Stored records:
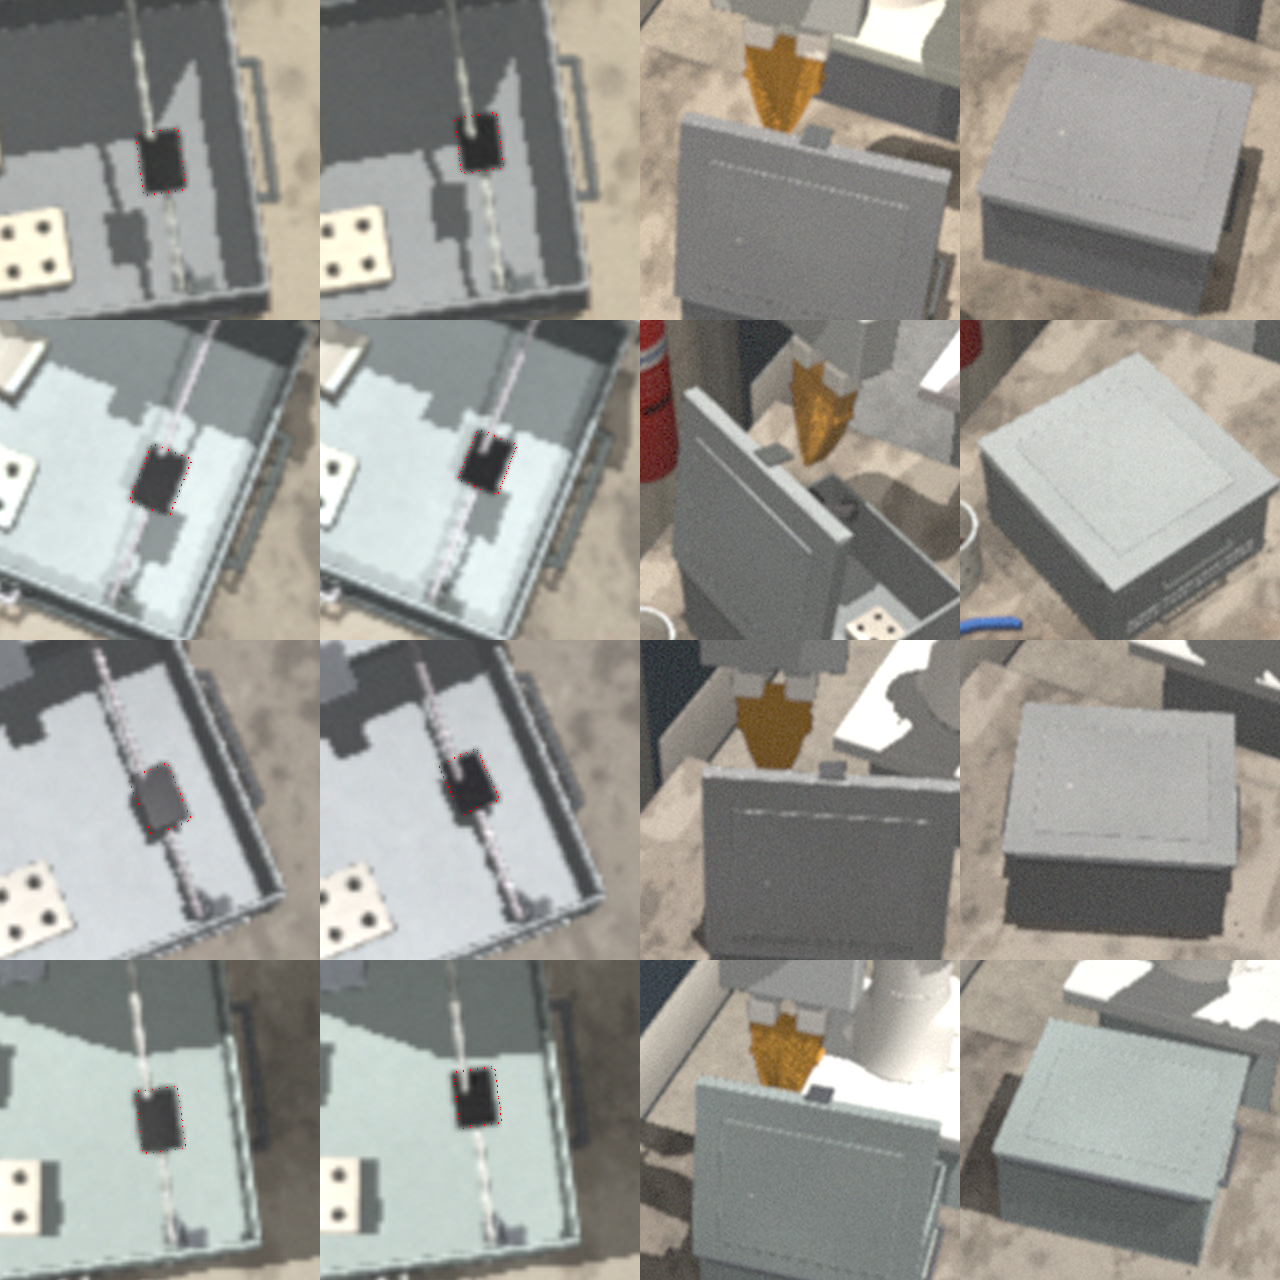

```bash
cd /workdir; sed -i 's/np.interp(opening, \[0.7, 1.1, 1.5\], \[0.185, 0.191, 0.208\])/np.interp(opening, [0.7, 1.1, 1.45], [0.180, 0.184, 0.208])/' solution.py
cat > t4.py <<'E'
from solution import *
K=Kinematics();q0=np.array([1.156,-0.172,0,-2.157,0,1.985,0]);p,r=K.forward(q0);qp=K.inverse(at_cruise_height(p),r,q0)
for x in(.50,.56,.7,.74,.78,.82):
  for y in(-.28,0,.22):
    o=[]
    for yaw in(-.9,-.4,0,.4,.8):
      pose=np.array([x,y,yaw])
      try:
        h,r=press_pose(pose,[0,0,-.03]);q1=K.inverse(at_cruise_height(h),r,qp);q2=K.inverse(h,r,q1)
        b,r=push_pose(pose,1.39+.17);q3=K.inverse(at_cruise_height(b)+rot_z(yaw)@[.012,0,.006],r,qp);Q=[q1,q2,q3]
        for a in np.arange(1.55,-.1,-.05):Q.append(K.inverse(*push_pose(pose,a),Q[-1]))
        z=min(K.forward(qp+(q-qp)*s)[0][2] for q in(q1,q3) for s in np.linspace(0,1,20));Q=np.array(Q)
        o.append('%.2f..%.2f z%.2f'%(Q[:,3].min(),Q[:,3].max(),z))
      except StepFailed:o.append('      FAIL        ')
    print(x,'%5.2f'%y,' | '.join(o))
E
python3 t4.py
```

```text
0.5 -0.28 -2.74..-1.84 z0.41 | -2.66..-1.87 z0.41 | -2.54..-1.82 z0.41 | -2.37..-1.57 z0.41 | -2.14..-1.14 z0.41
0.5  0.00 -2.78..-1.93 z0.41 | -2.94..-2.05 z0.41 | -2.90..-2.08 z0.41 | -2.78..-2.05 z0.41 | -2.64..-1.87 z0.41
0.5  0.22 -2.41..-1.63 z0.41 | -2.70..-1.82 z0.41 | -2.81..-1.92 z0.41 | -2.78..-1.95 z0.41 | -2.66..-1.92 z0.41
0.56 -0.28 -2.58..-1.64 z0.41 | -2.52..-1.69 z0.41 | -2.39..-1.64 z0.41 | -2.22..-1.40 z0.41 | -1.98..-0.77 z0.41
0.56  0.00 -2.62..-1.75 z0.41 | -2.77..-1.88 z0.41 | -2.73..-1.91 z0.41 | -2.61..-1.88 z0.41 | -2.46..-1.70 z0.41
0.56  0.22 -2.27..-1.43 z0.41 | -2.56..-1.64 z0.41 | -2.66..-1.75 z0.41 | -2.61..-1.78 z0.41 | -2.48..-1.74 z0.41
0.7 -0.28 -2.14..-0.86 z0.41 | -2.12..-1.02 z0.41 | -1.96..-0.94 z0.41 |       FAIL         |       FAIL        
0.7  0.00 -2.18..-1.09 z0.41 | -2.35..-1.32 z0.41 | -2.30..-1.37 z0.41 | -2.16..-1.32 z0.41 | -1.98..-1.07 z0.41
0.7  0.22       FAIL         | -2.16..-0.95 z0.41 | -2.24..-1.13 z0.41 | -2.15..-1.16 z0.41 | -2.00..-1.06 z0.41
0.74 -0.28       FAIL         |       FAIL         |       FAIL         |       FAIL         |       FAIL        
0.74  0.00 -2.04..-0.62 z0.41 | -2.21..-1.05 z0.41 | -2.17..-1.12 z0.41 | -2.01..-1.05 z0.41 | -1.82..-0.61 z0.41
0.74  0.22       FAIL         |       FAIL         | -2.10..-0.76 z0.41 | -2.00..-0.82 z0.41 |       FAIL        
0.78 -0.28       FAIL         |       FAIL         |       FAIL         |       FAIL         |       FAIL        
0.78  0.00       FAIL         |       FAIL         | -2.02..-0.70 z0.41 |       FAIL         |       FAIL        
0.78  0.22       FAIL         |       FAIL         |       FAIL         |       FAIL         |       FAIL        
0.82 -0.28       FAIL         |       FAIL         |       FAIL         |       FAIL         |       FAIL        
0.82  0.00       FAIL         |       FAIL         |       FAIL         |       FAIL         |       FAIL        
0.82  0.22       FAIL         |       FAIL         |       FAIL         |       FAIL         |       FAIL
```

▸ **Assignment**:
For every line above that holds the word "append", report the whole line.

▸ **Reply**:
        for a in np.arange(1.55,-.1,-.05):Q.append(K.inverse(*push_pose(pose,a),Q[-1]))
        o.append('%.2f..%.2f z%.2f'%(Q[:,3].min(),Q[:,3].max(),z))
      except StepFailed:o.append('      FAIL        ')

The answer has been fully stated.